Corporate
Benefit Cutters Still Shifting Costs to Taxpayers
By
Phil Mattera, Dirt Diggers Digest
Wal-Mart’s
recent announcement that
it will snatch health coverage away from 30,000 part-timers is not just the
latest in a long series of Scrooge-like actions by the giant retailer. It is
also a sharp reminder of both the necessity of the Affordable Care Act and the
deficiencies of that law.
If
we think back to the time before Obamacare became a political lightning rod, we
may recall that it was precisely the behavior of corporations such as Wal-Mart
that created the need for healthcare reform.
In
addition to paying low wages, Wal-Mart had long been criticized for providing
inadequate benefits to its employees. In 2003 the Wall Street Journal published
an article describing the various ways in which
the company kept its spending on health benefits as low as possible. This was
explored in more detail in an AFL-CIO study that came out about the same time.
Over
the following few years, state governments were encouraged to reveal which
employers accounted for the most enrollees (including dependents) in Medicaid,
the State Children’s Health Insurance Program and other forms of
taxpayer-funded health coverage. For those states that did disclose those
lists, Wal-Mart was almost always at or near the top. My colleagues and I at
Good Jobs First still maintain a compilation of these disclosures, though most of
the data is now woefully out of date.
Healthcare
reform should have put an end to all this, ideally by creating a system of Medicare
for all funded with higher taxes on business. Of course, what we got was
something else. Ironically, one of the most positive aspects of the Affordable
Care Act – the expansion of Medicaid eligibility in some states – may be increasingthe amount of hidden taxpayer costs
generated by employers such as Wal-Mart. Yet that’s less important that the
extension of those benefits to families desperately in need.
The
ACA’s impact on the large portion of the workforce not enrolled in public
programs is even more complicated. Although the law depends heavily on private
insurance, it does not, strictly speaking, require employers to provide group
coverage. Instead, what is often called the law’s employer mandate is a
half-baked arrangement that will simply require larger companies (50 or more
FTEs) that fail to provide adequate group coverage to pay a penalty.
That
penalty is likely to be less than the cost of providing coverage and it will
kick in only if at least one full-time employee
of a company ends up getting federally subsidized coverage through the state or
federal exchanges created by the ACA. It thus appears that companies such as
Wal-Mart, Target and Home Depot that dump part-timers from their plans will be
able to avoid the penalties, which in any event are not yet in effect as a
result of several postponements by the Obama Administration.
While
the ACA is helping more people get coverage, it does nothing to thwart low-road
employers from continuing to shift what should be their health coverage costs
onto taxpayers.
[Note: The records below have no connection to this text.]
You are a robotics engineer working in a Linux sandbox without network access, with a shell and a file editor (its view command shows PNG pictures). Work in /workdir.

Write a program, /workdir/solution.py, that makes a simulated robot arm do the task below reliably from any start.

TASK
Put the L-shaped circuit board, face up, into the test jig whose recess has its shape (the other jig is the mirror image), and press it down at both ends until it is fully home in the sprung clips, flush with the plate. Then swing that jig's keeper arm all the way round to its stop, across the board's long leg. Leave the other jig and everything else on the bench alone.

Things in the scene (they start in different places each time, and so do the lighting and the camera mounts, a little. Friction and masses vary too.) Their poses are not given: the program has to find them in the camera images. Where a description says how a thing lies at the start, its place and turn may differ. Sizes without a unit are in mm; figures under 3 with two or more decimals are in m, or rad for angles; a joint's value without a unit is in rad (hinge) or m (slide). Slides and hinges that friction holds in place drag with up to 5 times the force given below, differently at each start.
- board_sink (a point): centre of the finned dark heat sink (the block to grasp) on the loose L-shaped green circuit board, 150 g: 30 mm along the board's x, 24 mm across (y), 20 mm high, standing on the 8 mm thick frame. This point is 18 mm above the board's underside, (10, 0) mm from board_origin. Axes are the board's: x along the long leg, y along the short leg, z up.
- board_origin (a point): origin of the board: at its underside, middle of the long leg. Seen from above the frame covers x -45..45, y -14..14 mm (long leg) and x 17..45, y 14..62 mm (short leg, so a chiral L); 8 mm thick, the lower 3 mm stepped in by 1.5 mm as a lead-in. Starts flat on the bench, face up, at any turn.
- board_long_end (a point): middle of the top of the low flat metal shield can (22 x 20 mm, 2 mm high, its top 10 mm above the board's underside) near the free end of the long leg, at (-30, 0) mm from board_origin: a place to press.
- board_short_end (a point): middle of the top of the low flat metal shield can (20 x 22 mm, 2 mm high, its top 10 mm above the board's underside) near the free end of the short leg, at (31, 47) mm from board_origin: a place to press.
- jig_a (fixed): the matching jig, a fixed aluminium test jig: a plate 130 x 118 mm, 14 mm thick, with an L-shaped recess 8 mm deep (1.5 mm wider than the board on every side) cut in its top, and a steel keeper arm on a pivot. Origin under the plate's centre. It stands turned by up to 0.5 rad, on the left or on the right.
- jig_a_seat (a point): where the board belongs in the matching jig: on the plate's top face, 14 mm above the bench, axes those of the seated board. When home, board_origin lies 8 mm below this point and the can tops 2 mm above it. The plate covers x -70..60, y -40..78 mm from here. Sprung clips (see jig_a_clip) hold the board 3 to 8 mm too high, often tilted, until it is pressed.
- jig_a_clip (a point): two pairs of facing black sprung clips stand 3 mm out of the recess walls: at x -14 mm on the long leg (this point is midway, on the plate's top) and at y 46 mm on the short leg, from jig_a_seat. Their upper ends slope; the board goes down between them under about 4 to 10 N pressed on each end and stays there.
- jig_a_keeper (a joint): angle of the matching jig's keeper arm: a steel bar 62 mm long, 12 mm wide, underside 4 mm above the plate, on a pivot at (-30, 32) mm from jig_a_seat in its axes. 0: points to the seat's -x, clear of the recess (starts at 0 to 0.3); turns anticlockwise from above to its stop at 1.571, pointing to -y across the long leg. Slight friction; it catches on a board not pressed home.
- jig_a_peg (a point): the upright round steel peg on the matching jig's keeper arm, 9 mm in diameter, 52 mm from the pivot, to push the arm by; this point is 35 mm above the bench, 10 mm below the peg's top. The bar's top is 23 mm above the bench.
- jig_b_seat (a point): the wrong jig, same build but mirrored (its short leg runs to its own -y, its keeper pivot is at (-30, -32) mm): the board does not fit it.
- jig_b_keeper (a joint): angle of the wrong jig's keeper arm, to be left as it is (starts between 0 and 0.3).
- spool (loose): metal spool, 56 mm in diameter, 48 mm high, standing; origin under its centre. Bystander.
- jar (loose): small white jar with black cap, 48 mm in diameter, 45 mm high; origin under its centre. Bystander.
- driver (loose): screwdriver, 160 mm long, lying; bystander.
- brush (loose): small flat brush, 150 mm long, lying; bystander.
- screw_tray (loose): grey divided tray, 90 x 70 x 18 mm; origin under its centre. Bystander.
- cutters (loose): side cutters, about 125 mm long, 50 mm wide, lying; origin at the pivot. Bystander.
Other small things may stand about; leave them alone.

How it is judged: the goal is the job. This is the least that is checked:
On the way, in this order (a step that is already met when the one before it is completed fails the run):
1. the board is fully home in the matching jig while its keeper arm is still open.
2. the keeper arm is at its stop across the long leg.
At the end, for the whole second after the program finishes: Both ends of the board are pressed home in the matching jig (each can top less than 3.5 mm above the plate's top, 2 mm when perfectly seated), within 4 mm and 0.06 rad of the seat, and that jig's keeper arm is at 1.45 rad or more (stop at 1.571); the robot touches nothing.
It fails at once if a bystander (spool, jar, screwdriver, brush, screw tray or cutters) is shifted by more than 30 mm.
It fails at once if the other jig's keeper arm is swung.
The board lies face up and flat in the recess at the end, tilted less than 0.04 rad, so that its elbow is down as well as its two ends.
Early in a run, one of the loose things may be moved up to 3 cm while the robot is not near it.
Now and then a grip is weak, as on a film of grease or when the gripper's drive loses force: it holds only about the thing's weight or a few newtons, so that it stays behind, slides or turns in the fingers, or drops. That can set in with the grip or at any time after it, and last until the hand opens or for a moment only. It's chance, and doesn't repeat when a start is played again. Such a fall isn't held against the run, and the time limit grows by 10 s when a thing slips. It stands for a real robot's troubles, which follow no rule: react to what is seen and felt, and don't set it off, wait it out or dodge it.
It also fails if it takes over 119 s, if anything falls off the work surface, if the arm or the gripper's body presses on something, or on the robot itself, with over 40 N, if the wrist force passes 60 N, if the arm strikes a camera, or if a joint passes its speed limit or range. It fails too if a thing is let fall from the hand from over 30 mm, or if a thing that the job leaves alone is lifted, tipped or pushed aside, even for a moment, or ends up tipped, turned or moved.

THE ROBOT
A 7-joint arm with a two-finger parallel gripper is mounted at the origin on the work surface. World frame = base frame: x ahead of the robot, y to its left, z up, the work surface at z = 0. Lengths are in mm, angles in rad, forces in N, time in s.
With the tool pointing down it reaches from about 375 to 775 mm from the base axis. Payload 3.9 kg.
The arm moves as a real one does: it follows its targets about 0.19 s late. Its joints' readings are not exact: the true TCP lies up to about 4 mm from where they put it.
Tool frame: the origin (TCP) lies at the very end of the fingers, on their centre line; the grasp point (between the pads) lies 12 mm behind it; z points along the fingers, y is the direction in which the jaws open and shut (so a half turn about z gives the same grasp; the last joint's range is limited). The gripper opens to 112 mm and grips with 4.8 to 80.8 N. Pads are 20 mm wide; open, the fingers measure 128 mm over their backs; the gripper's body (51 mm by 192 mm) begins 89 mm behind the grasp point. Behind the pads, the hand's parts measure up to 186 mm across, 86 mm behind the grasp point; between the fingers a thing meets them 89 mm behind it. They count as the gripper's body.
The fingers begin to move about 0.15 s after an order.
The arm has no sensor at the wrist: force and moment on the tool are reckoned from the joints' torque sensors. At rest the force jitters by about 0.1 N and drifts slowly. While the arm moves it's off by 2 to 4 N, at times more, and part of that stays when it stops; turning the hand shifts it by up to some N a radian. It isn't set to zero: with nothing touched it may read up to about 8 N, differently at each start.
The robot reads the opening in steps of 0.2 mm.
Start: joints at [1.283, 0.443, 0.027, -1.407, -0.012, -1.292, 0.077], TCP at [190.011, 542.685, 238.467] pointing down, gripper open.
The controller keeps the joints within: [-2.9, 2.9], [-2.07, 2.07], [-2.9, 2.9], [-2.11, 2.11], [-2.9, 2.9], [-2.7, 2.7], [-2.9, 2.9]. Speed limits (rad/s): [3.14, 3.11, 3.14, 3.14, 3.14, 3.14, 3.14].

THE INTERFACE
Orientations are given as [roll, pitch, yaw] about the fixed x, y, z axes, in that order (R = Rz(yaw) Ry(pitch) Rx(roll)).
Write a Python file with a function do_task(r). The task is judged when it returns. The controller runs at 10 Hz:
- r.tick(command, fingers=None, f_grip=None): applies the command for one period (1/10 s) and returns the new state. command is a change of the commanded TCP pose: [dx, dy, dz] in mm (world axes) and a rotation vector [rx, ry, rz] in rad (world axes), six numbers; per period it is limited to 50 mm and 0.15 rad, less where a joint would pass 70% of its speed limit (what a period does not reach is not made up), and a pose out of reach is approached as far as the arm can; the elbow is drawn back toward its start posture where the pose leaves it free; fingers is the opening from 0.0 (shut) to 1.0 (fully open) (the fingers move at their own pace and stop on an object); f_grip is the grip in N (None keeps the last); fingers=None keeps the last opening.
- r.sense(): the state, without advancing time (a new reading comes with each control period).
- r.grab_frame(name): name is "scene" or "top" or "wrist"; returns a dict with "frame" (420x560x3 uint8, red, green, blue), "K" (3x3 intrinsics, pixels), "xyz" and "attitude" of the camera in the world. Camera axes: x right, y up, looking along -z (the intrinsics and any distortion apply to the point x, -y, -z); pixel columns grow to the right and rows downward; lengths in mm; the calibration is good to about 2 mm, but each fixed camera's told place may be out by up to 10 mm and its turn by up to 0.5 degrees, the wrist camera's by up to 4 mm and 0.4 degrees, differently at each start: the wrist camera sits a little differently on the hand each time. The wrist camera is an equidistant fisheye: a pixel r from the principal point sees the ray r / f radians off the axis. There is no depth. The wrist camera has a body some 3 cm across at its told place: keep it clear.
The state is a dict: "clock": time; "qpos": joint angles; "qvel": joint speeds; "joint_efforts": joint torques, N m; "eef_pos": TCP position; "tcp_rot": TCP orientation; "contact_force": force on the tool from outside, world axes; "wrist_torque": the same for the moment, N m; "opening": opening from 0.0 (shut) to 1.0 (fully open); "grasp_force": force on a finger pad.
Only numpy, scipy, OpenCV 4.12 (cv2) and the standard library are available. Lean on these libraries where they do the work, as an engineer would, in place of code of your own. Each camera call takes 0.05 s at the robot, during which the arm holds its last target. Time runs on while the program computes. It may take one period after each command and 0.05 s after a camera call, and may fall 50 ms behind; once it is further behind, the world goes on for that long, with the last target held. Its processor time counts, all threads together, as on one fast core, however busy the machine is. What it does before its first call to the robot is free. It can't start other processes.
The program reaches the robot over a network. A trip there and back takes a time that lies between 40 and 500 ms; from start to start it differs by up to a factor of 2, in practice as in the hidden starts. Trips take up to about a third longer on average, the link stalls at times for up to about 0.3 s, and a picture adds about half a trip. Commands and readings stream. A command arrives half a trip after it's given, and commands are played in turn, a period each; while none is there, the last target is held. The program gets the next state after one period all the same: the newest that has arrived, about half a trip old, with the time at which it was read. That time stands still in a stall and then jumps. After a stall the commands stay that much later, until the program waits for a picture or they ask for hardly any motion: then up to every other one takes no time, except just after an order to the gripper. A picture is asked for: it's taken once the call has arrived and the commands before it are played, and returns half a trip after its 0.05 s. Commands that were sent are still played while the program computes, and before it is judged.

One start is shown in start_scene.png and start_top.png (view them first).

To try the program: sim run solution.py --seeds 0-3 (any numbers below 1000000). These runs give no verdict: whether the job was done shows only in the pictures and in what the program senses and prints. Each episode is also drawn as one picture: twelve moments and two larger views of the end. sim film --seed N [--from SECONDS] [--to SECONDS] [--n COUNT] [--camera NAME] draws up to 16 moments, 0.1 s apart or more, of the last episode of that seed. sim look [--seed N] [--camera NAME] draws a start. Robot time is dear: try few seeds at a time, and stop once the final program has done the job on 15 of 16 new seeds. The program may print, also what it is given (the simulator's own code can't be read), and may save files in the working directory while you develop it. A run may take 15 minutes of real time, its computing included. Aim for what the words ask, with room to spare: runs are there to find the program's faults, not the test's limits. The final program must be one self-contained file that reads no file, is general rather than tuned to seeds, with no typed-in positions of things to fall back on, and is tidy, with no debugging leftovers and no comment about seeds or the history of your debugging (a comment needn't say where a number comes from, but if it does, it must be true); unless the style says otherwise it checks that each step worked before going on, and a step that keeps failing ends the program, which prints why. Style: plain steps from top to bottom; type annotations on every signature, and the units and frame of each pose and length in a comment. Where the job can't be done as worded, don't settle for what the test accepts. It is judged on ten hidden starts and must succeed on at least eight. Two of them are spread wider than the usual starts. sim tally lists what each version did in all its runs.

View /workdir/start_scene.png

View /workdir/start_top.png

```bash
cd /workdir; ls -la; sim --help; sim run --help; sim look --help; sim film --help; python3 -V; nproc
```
It also appears to do nothing to help us discover which
corporations are guilty of this practice, since there are no explicit
provisions for making public the coverage reports that large employers will be required to
file with the IRS.
Not
only does the ACA fail to impose a meaningful employer mandate; it also misses
an opportunity to shame those freeloading employers which expect taxpayers to
pick up the tab for their failure to provide decent coverage to all their
workers.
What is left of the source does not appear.